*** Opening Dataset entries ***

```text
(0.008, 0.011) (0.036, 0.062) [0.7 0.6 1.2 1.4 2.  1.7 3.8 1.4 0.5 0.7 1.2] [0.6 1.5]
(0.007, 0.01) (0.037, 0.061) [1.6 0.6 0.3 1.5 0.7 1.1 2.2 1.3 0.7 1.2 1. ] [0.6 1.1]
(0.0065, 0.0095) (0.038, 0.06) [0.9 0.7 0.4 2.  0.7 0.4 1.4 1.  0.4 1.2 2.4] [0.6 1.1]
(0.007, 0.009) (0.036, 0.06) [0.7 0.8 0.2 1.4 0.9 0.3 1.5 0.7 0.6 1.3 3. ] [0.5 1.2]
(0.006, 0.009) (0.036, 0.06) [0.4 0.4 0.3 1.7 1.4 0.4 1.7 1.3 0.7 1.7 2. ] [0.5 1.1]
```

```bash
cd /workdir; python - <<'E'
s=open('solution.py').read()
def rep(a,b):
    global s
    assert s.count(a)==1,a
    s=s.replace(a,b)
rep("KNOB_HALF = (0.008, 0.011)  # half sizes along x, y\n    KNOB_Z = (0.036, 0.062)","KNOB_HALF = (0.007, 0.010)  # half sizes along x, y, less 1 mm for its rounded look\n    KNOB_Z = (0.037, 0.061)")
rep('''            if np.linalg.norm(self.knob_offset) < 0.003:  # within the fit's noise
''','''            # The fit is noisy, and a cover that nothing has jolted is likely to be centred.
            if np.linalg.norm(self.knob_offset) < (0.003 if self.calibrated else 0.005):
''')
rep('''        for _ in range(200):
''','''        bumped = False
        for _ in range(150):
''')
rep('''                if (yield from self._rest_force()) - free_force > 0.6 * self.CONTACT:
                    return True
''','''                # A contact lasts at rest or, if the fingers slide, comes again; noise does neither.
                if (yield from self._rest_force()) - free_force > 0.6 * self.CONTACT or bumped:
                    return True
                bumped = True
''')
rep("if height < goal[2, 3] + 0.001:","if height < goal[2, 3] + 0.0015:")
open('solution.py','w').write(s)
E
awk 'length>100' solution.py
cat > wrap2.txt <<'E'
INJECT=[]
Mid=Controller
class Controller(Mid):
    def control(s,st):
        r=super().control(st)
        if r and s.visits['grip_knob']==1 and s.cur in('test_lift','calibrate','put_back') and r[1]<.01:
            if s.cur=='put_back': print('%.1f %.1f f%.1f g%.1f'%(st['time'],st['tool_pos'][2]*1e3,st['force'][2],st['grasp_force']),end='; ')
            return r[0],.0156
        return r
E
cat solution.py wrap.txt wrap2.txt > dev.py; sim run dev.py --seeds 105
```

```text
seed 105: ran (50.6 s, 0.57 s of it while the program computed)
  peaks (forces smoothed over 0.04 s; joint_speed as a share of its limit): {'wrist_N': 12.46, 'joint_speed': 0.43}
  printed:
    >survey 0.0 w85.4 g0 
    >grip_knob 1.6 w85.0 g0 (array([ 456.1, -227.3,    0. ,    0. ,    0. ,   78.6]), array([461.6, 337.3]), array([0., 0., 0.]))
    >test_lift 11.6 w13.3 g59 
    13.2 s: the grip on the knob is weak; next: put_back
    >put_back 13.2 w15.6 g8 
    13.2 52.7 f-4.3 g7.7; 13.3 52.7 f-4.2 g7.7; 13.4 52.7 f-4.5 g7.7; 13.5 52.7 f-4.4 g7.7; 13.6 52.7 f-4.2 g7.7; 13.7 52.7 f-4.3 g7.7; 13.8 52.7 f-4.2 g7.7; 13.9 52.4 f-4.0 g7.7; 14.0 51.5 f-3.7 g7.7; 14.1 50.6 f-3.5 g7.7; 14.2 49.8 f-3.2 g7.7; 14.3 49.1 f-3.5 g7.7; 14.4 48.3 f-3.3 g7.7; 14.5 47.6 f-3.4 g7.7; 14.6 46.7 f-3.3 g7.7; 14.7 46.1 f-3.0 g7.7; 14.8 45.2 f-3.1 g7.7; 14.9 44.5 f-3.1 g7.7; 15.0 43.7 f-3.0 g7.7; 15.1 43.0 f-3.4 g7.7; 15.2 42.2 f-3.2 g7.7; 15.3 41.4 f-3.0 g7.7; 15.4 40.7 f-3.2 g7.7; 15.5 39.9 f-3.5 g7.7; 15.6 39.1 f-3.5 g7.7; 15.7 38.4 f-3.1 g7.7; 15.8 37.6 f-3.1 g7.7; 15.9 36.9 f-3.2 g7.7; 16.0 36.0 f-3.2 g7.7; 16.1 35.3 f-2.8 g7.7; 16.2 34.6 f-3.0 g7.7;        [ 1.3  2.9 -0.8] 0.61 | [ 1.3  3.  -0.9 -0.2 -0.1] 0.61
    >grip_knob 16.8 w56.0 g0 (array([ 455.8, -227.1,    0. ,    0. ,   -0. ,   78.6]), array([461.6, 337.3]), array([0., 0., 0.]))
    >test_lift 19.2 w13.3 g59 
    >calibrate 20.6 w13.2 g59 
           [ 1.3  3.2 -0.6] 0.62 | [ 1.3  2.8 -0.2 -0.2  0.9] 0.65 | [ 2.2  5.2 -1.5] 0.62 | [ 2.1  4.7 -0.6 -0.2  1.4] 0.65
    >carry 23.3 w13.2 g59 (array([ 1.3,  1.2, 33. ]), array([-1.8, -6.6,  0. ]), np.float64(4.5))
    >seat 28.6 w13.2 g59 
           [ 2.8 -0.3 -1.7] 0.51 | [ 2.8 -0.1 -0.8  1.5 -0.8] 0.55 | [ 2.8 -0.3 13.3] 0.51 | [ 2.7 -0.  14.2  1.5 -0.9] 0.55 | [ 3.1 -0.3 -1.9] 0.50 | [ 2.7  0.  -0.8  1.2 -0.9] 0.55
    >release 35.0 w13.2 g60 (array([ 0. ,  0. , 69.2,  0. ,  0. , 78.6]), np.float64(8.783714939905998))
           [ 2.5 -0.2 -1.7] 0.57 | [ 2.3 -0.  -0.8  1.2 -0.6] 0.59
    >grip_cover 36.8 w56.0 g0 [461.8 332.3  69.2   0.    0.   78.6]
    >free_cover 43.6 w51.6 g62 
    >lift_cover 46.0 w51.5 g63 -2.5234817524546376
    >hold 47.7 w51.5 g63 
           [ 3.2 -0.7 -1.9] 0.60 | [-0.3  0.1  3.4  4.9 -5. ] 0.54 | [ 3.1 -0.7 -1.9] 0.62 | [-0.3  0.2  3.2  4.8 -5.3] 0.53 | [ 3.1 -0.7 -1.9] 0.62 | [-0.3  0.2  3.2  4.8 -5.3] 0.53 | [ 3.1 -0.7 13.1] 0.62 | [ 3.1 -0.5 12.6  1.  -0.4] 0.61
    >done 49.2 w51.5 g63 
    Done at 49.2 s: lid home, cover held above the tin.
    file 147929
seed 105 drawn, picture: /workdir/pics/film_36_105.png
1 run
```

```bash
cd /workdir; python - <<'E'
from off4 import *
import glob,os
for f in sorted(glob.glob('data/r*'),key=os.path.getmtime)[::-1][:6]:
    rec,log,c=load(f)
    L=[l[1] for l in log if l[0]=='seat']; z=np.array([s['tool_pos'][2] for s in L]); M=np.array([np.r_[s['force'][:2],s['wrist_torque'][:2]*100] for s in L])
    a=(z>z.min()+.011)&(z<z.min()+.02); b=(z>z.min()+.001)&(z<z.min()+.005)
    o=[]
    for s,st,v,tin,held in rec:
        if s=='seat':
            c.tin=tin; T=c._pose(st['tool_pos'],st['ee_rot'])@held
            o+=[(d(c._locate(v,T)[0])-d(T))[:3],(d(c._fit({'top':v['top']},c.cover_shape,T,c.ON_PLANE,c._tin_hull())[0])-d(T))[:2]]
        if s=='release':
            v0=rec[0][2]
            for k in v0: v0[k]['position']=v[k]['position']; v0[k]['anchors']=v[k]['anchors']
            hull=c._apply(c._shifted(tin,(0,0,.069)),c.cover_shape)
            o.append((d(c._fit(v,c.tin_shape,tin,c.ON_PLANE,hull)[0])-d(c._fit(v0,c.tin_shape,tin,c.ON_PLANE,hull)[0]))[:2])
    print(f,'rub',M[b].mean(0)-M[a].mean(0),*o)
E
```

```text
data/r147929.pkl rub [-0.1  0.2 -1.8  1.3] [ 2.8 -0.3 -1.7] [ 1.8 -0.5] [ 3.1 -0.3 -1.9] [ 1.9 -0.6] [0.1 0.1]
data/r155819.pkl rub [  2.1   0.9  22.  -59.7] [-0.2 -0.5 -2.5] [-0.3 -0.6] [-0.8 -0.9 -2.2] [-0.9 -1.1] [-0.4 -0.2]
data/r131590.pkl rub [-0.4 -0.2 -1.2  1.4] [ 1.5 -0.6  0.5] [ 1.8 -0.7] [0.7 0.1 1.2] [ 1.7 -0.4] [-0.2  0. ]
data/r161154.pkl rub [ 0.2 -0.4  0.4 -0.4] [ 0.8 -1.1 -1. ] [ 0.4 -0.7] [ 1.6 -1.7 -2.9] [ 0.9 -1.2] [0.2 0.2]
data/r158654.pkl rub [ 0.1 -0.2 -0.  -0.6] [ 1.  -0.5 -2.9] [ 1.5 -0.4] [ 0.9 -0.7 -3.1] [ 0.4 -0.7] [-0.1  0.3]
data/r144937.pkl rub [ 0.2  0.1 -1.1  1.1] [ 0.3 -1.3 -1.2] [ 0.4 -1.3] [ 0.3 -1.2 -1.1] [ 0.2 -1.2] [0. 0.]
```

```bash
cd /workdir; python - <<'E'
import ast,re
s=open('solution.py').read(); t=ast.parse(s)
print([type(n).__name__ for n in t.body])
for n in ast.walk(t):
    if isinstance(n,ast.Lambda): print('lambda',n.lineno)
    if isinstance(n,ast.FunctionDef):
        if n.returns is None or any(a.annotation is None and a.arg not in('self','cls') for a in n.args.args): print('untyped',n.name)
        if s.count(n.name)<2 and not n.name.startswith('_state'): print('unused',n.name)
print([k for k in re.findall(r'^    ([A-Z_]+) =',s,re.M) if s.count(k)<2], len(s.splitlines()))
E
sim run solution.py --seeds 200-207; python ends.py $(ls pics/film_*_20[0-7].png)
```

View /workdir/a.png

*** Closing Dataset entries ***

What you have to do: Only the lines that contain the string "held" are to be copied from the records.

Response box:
    Done at 49.2 s: lid home, cover held above the tin.
    for s,st,v,tin,held in rec:
            c.tin=tin; T=c._pose(st['tool_pos'],st['ee_rot'])@held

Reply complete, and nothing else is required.